June 14th, 2013
We’re excited to announce the launch of the Mozilla Science Lab, a new initiative that will help researchers around the world use the open web to shape science’s future.
Scientists created the web — but the open web still hasn’t transformed scientific practice to the same extent we’ve seen in other areas like media, education and business. For all of the incredible discoveries of the last century, science is still largely rooted in the “analog” age. Credit systems in science are still largely based around “papers,” for example, and as a result researchers are often discouraged from sharing, learning, reusing, and adopting the type of open and collaborative learning that the web makes possible.
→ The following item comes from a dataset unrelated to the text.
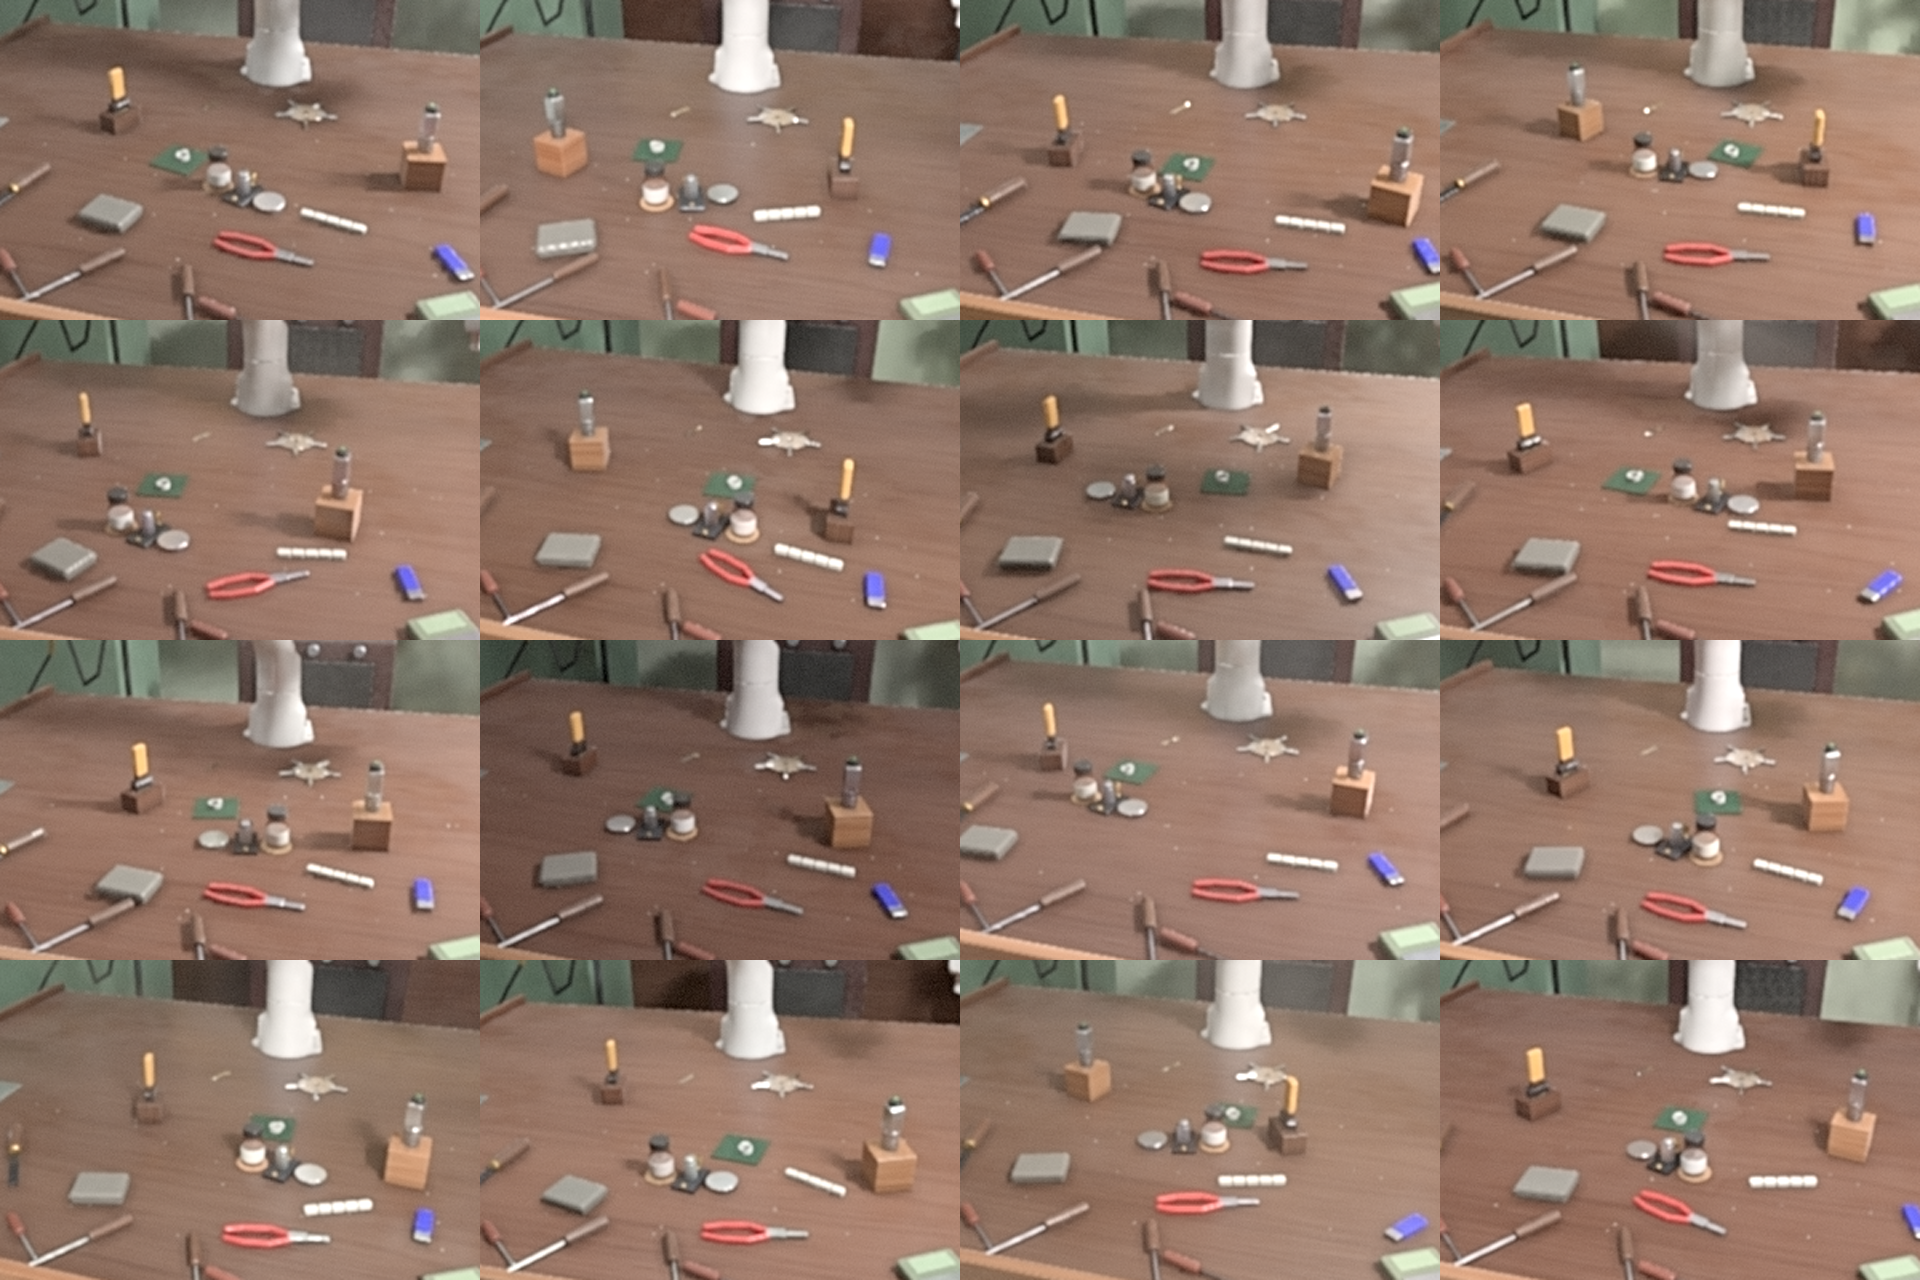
The Science Lab will foster dialog between the open web community and researchers to tackle this challenge. Together they’ll share ideas, tools, and best practices for using next-generation web solutions to solve real problems in science, and explore ways to make research more agile and collaborative.
Led by Kaitlin Thaney
The project will be led by Kaitlin Thaney, a long-time open science advocate. Kaitlin helped found and manage the science program at Creative Commons, and previously worked at Digital Science, a tech company focused on research tools and incubation for science startups. She also advises policymakers on digital infrastructure, data-intensive science and education to make scientific research more collaborative, open and reproducible.
Digital literacy for scientists
Kaitlin is joined by Greg Wilson, the founder of Software Carpentry, a program that teaches basic computing skills to researchers to help them become more productive. Over the past year, Software Carpentry has run over 70 workshops for more than 2200 attendees, and is on track to double those numbers over the next 12 months. As part of the Mozilla Science Lab, Software Carpentry will explore what “digital literacy” means for scientific researchers and how these digital skills can further aid their work.
Convening a global conversation
With support from the Alfred P. Sloan Foundation, Mozilla Science Lab will start by convening a broad conversation about open web approaches and skills training, working with existing tool developers and supporting a global community of researchers.